Devido à sua generalidade, os princípios dependem de outras normas para poderem ser plenamente aplicáveis, inclusive das regras jurídicas, que lhes dão concreção. Como observa Humberto Ávila:

“Os princípios possuem, pois, pretensão de complementariedade, na medida em que, sobre abrangerem apenas parte dos aspectos relevantes para a tomada de decisão, não têm a pretensão de gerar uma solução específica, mas a de contribuir, ao lado de outras razões, para a tomada de decisão. Os princípios são, pois, normas com pretensão de complementariedade e de parcialidade[2] “.

As regras jurídicas também são diretrizes, mas, contrariamente aos princípios, possuem pretensão terminativa, uma vez que pretendem solucionar especificamente a questão. Elas são criadas para incidir em uma situação jurídica determinada, sendo, pois, suscetíveis de aplicação direta.

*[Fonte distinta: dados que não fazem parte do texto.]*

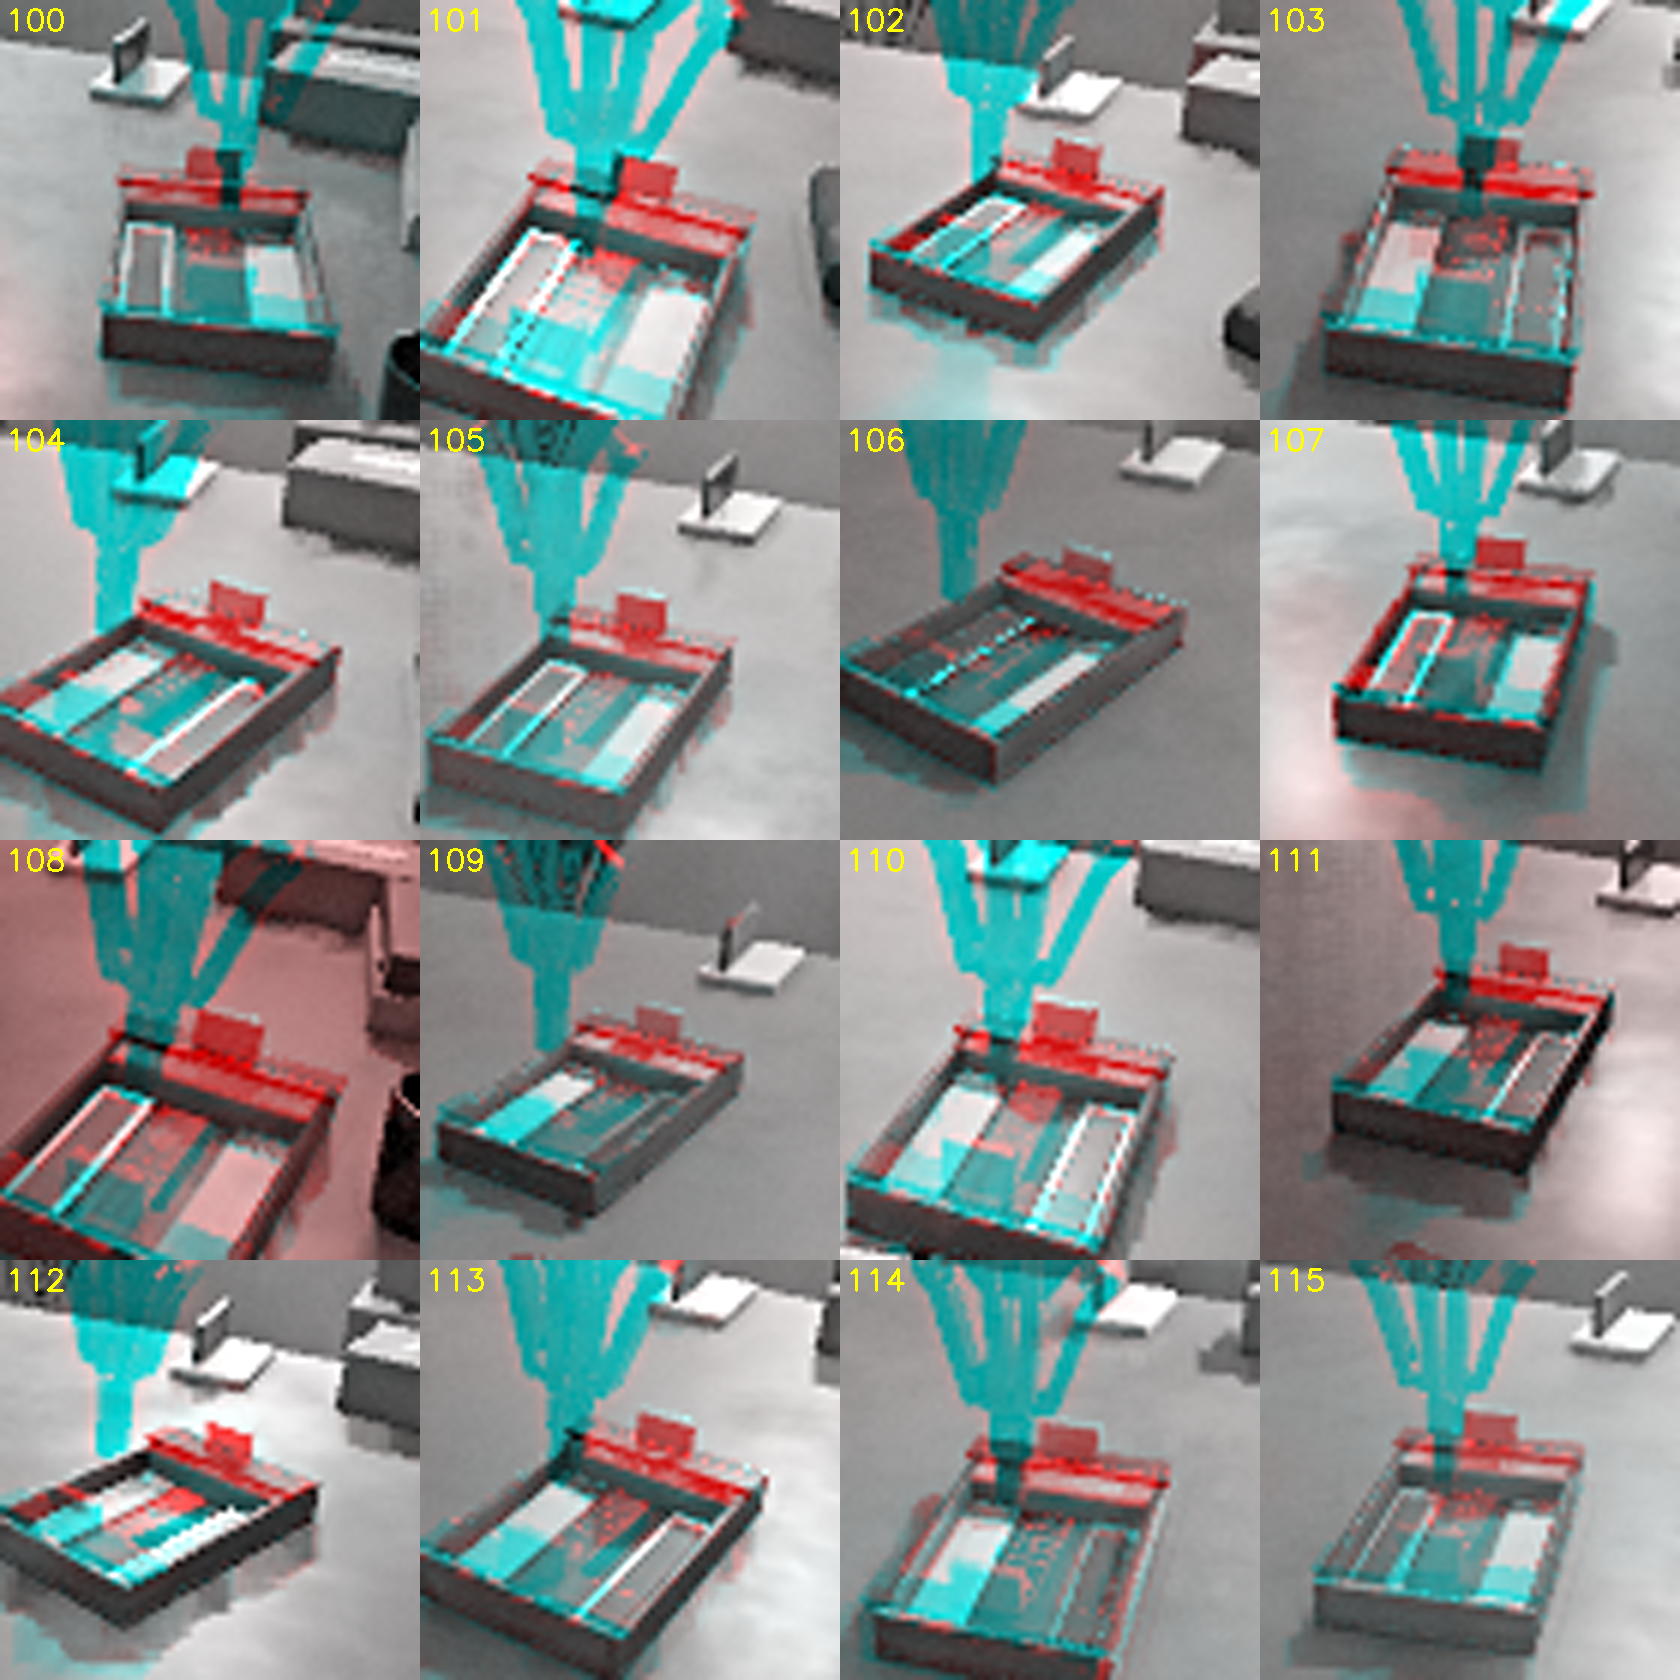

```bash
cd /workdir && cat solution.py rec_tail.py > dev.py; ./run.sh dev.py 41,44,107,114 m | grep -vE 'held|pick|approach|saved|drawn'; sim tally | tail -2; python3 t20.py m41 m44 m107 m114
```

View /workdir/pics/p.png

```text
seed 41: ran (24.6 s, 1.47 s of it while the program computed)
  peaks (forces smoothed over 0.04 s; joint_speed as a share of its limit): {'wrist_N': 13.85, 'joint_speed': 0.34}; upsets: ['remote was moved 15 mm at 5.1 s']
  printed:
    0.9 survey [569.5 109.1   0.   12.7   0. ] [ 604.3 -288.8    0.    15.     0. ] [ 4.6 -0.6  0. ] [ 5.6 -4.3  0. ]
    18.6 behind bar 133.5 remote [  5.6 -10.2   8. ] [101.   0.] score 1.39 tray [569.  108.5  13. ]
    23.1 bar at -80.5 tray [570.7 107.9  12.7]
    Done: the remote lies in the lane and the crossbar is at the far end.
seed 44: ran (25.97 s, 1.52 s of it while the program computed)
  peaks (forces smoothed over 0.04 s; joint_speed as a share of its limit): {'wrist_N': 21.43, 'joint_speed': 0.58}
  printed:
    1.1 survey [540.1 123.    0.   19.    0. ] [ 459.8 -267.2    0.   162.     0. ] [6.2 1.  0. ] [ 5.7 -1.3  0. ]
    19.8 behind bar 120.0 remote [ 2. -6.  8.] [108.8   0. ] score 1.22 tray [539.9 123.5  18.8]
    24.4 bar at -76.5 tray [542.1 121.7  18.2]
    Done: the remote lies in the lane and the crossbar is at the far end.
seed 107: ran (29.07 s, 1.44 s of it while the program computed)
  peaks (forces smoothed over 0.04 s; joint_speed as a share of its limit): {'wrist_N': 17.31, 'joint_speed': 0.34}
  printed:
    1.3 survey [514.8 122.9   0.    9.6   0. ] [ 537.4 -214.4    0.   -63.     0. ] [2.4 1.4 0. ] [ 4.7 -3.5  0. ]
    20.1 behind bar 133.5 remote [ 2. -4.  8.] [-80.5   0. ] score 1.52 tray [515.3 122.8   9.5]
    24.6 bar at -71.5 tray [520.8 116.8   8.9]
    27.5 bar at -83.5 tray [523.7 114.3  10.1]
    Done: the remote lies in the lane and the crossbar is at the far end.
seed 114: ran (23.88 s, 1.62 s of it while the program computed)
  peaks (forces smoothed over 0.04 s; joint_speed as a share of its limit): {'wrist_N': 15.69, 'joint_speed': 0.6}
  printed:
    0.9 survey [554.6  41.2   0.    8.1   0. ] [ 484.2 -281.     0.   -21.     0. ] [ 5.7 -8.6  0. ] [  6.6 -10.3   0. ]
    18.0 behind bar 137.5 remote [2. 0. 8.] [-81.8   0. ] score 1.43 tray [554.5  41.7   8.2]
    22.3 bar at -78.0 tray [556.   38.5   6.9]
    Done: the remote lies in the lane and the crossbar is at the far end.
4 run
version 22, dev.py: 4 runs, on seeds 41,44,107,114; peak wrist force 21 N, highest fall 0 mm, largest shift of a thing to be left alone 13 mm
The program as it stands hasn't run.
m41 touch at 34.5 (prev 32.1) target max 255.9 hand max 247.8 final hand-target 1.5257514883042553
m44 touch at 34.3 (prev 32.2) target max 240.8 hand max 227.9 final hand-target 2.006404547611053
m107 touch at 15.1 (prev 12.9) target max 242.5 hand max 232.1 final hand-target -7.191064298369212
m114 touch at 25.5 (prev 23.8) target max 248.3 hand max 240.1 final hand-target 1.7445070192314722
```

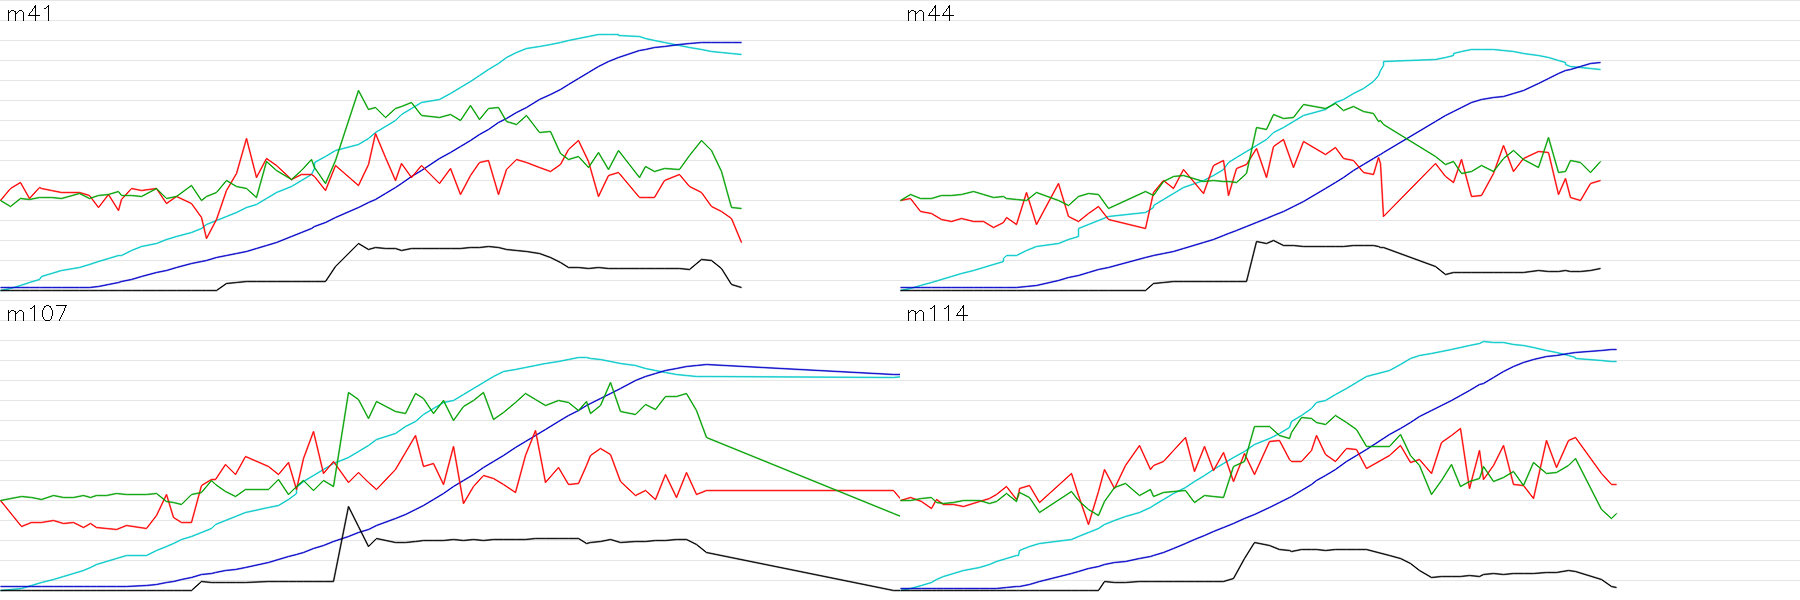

Pode ocorrer que existam regras que se choquem, ou seja, que entrem em conflito. Nesse caso, uma delas será aplicada e a outra excluída. Ou as regras são eficazes e, em consequência, aplicáveis, ou não o são, devendo ser alteradas, ou seja, obedecem à lógica do tudo ou nada. Não há possibilidade de eficácia simultânea de regras contraditórias.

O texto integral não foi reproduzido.